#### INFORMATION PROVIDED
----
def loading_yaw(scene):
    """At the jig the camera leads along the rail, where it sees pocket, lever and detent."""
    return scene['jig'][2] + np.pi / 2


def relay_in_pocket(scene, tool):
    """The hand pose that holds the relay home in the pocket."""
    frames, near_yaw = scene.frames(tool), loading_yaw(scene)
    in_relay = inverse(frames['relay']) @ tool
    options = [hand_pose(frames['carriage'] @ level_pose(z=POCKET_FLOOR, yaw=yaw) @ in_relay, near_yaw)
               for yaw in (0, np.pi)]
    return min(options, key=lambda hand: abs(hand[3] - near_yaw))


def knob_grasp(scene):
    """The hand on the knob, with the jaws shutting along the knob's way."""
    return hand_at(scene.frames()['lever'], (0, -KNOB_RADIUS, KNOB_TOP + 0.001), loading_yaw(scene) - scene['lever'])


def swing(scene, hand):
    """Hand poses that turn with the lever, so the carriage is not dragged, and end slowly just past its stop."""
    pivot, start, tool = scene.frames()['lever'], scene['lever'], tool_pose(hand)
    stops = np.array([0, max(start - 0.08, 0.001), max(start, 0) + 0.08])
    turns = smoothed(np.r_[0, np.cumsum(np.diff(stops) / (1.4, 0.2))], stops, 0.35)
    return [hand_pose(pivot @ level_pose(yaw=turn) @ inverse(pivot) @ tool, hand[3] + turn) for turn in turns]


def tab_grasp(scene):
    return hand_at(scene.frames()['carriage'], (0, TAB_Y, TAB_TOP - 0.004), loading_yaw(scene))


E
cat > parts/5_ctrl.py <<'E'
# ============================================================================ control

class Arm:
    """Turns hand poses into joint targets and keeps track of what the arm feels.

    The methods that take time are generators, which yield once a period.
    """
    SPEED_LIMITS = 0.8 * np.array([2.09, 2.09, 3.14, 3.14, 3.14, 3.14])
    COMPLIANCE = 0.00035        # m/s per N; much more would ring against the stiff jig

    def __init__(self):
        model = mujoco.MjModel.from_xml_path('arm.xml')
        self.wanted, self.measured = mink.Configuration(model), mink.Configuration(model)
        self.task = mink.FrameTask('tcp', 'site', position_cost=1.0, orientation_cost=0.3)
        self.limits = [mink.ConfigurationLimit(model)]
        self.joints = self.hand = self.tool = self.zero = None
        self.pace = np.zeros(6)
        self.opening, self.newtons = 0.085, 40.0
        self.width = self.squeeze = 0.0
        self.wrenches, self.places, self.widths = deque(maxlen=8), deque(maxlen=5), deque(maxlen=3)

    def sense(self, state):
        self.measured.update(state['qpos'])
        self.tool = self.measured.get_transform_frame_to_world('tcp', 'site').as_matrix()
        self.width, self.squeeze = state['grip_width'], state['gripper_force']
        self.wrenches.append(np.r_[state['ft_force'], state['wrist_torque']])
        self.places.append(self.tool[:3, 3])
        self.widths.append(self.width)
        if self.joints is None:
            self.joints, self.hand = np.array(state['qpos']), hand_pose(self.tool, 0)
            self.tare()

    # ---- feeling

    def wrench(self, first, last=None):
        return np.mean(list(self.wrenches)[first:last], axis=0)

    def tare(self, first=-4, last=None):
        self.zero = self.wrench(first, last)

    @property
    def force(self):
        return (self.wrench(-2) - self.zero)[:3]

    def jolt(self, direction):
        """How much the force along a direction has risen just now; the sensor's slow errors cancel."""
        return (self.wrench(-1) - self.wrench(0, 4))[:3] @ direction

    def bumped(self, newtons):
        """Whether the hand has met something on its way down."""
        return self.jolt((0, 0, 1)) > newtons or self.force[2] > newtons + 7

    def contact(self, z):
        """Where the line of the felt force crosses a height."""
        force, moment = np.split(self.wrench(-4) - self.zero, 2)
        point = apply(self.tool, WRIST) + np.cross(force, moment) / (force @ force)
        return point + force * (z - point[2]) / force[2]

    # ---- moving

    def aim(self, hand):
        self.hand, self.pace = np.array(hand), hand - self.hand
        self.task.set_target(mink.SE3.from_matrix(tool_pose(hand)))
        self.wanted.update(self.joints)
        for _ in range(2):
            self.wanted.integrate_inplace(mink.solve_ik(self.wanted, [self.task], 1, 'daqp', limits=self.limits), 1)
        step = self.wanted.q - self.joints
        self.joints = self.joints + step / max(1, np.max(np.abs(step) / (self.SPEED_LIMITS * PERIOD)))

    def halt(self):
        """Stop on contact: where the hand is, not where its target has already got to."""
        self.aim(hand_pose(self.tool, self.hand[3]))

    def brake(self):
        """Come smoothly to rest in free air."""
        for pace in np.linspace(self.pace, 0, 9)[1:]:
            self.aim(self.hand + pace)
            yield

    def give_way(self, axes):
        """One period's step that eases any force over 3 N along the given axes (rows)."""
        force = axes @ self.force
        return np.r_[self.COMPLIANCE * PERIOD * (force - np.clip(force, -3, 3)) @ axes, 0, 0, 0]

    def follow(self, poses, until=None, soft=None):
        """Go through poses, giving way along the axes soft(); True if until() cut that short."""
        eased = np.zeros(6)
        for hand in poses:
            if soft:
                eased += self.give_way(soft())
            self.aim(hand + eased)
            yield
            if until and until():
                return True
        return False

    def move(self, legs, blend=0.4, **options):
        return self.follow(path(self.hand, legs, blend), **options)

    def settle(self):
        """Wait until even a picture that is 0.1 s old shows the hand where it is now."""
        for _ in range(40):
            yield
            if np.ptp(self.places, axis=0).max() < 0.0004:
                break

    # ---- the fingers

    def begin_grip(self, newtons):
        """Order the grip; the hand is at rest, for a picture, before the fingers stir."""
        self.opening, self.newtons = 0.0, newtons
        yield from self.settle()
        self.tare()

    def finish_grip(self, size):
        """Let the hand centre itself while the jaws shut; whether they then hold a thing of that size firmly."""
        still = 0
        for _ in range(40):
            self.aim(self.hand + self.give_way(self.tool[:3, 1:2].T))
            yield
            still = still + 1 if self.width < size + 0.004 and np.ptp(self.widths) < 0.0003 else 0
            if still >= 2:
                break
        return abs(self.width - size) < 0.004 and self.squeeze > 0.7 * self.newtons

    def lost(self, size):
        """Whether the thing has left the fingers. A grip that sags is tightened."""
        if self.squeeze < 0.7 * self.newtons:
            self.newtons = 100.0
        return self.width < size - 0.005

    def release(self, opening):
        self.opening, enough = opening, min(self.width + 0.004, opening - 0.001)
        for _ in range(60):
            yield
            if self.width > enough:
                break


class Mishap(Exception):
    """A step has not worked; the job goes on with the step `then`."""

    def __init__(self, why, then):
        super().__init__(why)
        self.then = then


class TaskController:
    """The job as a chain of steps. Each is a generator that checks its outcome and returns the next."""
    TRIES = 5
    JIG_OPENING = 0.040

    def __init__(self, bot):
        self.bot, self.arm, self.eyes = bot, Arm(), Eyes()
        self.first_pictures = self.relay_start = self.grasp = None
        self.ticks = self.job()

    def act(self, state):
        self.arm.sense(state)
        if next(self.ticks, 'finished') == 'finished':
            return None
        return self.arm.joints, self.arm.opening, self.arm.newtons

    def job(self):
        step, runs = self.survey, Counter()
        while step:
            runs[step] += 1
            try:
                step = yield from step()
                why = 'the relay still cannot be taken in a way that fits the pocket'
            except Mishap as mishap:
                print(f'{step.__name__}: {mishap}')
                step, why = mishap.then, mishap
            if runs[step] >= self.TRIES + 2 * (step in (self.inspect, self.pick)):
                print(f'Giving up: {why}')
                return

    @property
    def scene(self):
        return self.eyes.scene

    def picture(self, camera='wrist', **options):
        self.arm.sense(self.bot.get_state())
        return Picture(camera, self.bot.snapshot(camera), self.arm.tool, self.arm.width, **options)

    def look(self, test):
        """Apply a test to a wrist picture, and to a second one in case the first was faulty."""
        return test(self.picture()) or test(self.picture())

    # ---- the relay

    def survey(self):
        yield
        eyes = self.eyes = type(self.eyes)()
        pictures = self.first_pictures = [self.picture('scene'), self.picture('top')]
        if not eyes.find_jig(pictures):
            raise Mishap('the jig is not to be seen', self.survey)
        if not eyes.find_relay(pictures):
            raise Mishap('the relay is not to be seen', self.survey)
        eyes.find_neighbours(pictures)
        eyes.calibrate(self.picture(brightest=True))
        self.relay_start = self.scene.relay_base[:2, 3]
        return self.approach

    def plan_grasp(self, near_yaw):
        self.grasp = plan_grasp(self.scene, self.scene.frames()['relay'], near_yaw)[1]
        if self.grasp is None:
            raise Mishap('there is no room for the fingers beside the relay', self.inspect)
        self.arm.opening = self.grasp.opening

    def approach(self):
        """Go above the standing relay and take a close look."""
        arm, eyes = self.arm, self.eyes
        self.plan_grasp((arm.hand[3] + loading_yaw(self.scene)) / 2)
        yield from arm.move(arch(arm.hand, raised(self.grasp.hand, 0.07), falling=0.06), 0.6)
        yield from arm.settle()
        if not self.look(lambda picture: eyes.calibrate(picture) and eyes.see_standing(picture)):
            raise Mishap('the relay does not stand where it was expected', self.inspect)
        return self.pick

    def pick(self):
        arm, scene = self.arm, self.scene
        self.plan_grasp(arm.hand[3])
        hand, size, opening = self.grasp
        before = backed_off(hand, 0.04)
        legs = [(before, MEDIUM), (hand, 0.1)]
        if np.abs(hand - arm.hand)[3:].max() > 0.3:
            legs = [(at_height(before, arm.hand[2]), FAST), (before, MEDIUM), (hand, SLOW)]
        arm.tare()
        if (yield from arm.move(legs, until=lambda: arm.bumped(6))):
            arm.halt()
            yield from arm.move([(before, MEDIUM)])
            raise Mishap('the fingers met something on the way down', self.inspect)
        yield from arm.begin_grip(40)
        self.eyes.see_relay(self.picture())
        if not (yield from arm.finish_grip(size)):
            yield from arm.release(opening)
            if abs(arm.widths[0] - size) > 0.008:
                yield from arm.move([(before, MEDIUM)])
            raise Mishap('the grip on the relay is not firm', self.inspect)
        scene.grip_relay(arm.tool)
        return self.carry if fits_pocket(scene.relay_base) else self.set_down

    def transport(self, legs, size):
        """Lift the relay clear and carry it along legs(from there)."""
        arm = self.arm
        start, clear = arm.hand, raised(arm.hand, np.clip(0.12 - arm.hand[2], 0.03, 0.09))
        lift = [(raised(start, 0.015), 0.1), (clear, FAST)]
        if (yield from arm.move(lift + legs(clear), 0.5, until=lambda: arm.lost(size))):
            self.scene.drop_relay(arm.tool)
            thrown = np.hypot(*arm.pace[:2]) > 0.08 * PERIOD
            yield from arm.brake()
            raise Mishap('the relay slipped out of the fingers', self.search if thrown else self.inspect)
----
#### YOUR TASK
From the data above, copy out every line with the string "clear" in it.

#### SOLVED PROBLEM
        """Lift the relay clear and carry it along legs(from there)."""
        start, clear = arm.hand, raised(arm.hand, np.clip(0.12 - arm.hand[2], 0.03, 0.09))
        lift = [(raised(start, 0.015), 0.1), (clear, FAST)]
        if (yield from arm.move(lift + legs(clear), 0.5, until=lambda: arm.lost(size))):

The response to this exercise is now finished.